Brighton academic predicts green future for landmark building

Sussex University lecturer Cherith Moses reckons that one of Britain’s most iconic buildings could turn green because pollution levels have fallen so much.

Dr Moses, a senior lecturer in physical geography, is part of a team that has been studying the effects of pollution on St Paul’s Cathedral.

The team found that the London landmark was safer from pollution eroding its limestone façade than it has been at any time since it was built 300 years ago.

Levels of sulphur dioxide, which is responsible for acid rain, have fallen by 95 per cent over the past 30 years.

The fall has been attributed mainly to a decrease in industry and power generation in central London and the capital increasingly moving to cleaner energy.

Cherith Moses

Acid rain is now responsible for a fraction of 1 per cent of the damage to St Paul’s. And the rate of erosion at the cathedral is now dominated by natural rainfall, which is a weak carbonic acid with a pH of about 5.6.

The researchers – from Sussex, Portsmouth, Oxford and Cambridge universities – conducted the longest-ever study of erosion rates on a single building.

They monitored the rate of erosion on the balustrade between 1980 and 2010 using a micro erosion meter to take periodic readings of pollutants in the natural stone.

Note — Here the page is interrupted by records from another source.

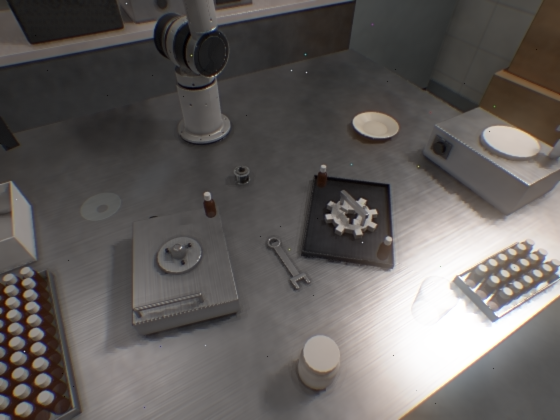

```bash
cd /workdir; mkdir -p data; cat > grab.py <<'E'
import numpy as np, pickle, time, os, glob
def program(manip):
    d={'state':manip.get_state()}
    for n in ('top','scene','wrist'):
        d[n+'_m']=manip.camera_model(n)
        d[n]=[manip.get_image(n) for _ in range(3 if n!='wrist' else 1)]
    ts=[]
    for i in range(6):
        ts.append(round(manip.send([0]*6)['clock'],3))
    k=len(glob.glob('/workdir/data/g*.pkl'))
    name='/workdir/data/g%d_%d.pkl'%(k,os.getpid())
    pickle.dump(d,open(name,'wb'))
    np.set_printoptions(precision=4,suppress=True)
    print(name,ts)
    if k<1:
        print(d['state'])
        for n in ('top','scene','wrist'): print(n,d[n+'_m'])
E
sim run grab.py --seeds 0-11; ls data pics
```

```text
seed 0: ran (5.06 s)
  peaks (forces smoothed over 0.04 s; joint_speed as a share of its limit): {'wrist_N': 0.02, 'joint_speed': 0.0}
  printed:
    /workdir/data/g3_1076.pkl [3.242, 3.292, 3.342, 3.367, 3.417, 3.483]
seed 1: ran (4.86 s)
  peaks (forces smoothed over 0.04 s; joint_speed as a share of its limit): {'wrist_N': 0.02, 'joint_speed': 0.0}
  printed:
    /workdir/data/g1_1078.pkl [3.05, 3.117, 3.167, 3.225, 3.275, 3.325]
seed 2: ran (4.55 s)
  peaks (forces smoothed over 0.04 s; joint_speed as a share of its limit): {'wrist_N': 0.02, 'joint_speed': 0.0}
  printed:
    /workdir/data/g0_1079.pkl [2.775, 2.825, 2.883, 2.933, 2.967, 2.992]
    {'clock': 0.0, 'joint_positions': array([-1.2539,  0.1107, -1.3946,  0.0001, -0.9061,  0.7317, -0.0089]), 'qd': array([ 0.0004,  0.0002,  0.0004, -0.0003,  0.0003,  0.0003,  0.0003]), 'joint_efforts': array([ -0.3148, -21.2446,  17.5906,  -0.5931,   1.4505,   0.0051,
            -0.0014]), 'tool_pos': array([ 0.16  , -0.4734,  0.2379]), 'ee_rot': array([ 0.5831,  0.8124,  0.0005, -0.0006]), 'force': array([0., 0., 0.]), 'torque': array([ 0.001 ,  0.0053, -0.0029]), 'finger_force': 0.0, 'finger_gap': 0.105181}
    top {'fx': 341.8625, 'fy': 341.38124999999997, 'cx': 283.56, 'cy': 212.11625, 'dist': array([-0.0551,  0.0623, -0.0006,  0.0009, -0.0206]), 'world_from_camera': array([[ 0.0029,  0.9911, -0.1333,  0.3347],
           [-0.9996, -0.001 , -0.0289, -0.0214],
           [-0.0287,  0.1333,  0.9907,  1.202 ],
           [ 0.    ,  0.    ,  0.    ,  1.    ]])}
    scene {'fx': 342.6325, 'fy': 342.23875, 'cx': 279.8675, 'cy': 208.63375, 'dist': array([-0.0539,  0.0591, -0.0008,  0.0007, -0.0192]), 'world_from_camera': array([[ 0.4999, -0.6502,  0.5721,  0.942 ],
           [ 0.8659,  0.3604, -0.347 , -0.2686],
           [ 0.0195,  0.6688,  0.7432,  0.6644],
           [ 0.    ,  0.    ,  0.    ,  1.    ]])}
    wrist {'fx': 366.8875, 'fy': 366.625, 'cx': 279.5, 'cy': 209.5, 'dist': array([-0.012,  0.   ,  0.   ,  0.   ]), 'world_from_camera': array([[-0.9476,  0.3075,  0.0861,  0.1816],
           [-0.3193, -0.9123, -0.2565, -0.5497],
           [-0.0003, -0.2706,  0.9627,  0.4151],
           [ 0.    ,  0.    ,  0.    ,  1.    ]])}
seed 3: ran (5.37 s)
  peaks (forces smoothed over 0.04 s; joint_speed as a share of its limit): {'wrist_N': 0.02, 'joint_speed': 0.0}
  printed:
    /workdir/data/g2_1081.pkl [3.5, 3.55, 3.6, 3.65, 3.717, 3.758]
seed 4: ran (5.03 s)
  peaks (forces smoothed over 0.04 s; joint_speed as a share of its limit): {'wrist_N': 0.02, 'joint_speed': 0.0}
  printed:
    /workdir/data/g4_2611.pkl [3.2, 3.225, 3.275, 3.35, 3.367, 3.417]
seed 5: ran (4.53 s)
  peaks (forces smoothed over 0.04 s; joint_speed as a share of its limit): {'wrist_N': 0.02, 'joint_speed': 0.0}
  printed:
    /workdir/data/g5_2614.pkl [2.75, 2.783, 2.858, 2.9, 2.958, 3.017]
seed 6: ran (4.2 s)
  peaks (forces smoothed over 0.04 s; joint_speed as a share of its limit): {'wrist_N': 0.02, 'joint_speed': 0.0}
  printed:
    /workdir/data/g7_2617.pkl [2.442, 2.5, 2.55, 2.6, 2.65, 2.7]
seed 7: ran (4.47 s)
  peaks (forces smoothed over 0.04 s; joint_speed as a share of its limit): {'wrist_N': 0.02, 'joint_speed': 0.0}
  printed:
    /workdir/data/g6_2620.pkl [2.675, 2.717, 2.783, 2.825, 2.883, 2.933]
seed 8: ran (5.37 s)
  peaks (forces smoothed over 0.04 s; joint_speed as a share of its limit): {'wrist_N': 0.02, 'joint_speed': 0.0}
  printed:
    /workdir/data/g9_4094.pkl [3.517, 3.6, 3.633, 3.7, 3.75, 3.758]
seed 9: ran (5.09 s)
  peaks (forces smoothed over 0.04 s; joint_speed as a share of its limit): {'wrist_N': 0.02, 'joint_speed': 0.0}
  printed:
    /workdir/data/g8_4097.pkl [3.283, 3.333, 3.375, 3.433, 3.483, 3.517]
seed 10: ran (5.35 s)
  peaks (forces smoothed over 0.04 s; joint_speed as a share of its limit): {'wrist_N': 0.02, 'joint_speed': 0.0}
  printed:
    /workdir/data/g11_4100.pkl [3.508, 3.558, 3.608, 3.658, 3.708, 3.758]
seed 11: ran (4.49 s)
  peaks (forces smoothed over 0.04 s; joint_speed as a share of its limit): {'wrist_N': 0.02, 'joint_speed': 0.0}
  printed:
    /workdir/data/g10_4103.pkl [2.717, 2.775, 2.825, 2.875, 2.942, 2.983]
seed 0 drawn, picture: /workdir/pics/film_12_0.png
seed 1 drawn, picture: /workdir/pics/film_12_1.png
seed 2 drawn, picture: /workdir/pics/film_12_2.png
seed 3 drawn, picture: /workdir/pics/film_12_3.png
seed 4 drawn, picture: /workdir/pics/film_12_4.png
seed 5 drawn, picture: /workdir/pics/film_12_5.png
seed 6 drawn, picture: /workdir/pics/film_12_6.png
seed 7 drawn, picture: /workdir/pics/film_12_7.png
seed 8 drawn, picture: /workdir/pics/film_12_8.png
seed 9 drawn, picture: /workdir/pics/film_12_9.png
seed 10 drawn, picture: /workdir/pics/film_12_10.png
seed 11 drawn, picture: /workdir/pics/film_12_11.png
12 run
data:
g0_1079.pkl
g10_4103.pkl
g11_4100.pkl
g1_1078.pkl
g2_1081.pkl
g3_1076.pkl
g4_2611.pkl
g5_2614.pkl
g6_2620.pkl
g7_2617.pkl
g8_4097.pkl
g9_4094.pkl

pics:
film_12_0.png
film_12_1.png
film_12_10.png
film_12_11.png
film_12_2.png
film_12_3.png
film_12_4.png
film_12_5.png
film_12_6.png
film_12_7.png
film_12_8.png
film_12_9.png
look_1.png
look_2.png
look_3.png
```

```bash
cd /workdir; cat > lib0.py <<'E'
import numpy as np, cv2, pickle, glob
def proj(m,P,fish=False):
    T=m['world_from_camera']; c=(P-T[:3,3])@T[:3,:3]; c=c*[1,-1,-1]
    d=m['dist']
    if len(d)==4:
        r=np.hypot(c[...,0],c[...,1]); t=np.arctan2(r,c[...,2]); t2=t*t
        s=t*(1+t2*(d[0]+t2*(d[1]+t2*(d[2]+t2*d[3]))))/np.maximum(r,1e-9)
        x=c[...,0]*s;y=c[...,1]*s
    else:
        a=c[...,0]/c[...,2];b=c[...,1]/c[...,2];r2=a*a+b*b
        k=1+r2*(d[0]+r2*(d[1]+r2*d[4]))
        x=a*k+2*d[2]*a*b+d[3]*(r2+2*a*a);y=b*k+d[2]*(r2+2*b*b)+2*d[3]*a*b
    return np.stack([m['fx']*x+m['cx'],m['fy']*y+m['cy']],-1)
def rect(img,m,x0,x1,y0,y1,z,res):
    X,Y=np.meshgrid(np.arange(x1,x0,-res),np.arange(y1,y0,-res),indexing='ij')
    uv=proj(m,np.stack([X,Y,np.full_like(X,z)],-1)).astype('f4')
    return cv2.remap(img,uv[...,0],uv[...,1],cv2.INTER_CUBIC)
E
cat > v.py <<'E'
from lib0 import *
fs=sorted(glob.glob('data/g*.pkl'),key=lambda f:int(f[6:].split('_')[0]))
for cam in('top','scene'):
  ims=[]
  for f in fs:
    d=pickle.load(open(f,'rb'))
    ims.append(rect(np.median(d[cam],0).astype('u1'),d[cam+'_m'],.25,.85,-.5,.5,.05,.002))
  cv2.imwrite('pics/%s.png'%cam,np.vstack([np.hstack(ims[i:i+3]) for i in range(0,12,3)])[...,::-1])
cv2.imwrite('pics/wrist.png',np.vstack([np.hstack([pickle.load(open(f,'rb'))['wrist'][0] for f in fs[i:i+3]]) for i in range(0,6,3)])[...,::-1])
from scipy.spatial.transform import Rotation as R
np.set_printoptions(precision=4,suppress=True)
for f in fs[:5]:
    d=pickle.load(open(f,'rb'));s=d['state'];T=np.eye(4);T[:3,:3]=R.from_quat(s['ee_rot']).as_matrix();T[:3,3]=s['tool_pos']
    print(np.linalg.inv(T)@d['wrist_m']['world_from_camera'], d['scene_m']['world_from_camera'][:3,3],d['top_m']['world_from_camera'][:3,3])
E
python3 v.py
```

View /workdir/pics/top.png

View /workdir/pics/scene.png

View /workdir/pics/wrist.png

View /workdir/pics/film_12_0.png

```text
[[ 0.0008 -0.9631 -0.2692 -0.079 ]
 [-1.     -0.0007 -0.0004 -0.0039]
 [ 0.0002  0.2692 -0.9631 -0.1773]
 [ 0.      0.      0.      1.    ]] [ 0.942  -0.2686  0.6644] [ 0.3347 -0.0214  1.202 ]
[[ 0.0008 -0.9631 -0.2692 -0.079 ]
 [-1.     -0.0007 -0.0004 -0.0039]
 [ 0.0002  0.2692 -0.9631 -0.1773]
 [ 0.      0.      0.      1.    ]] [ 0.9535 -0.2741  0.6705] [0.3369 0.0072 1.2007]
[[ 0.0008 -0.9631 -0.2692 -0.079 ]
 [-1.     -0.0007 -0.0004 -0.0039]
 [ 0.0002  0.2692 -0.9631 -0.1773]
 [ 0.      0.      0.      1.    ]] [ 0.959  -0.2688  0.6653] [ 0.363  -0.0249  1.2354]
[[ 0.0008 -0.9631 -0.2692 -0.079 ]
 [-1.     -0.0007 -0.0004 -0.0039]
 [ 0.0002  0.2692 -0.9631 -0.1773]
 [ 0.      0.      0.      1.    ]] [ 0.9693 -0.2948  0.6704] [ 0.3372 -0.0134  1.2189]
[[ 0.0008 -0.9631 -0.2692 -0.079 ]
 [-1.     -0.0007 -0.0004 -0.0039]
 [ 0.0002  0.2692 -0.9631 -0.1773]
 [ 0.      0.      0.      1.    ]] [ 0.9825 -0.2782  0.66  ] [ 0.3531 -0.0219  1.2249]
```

St Paul’s has survived the ravages of the Industrial Revolution, the nearby Bankside Power Station’s plumes of sulphur dioxide gas and smoke and Londoners’ love of coal fires.

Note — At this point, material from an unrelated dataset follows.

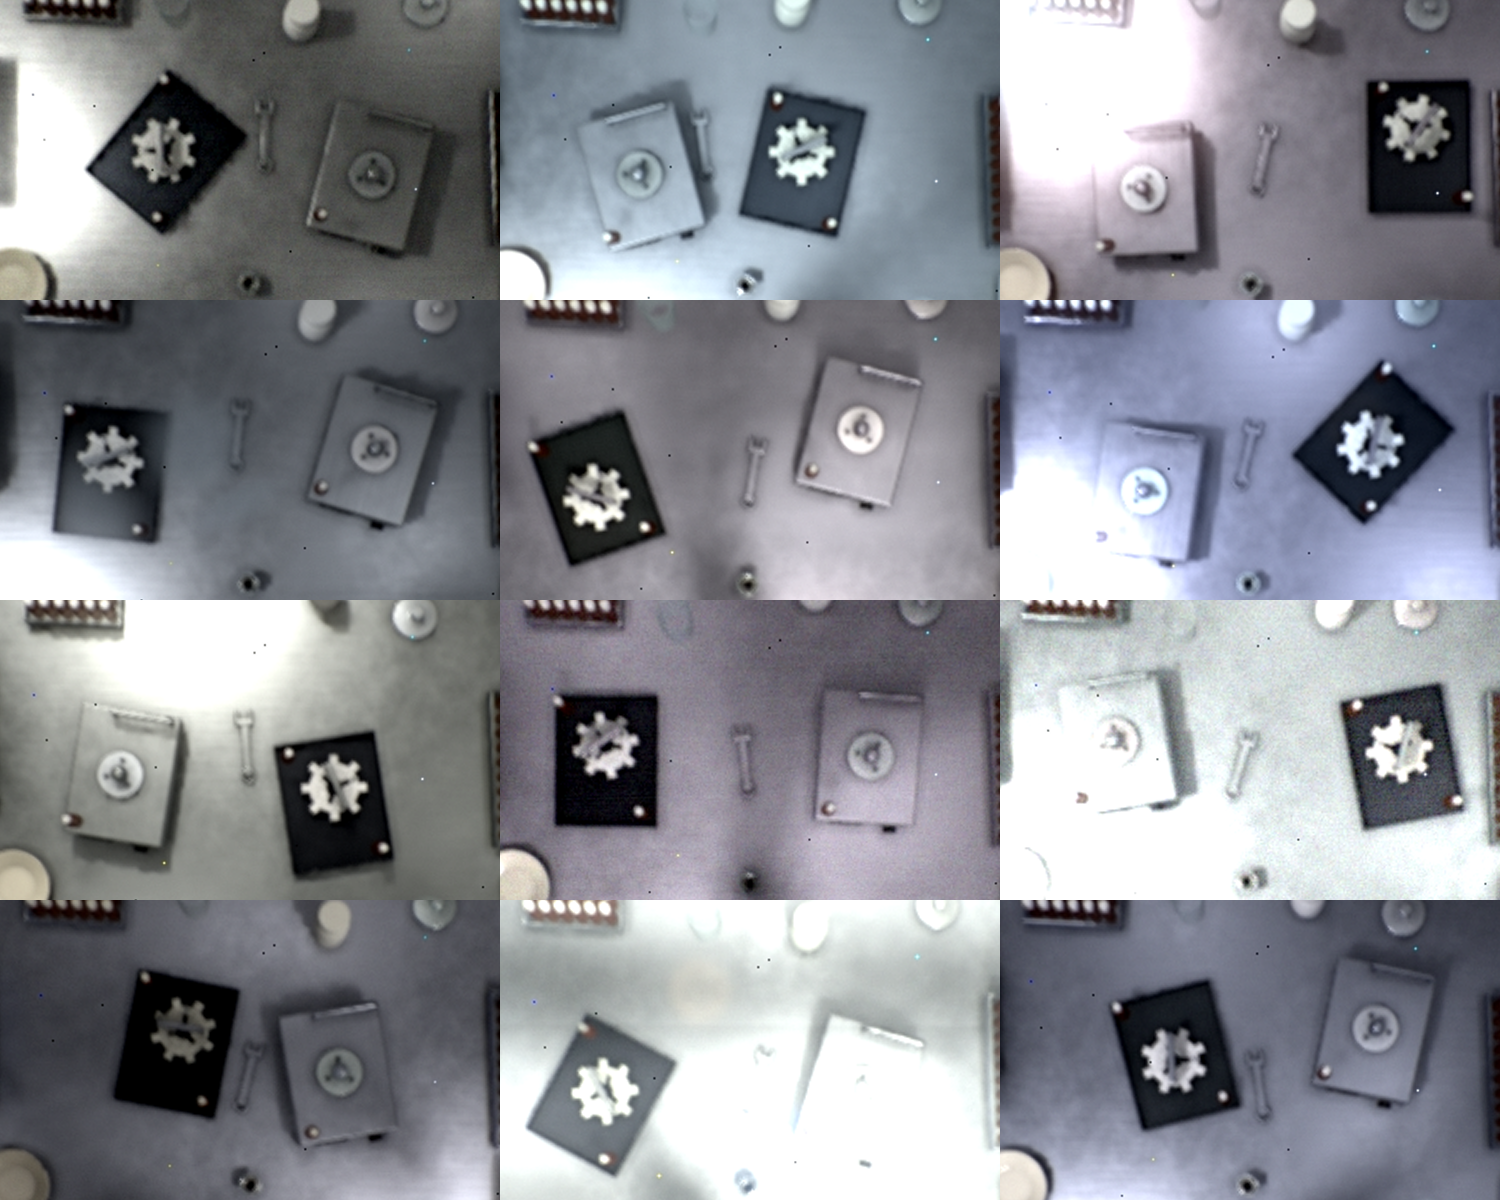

The team’s findings are published in the journal Atmospheric Environment. The scientists found atmospheric sulphur dioxide concentrations fell from a daily average of 80 parts per billion (ppb) in the early 1980s to less than 3ppb by the late 2000s.

They are now trying to see whether natural organisms that might no longer be retarded by pollution or aggressive erosion could in future colonise natural stone buildings like St Paul’s. If so, this could pose a new erosion risk.

Dr Moses, who is an expert in limestone weathering processes and products, said: “With predicted changes in rainfall linked to climate change, our research findings make it even more important for us to understand whether microflora, including algae, lichens and micro-organisms, erode or protect stone surfaces.

“Natural stone buildings, under predicted wetter conditions, may be become ‘greener’ in the future because of microfloral colonisation.

“Our research will continue to investigate this over the next ten-year measurement period.”

The unique dataset collected by the team may provide more effective predictions for building conservation projects.

It may also provide valuable analyses for other major natural stone buildings such as St Peter’s Church in Brighton.

The researchers have continued studying erosion and surface change rates at St Paul’s and will report their next findings in 2020.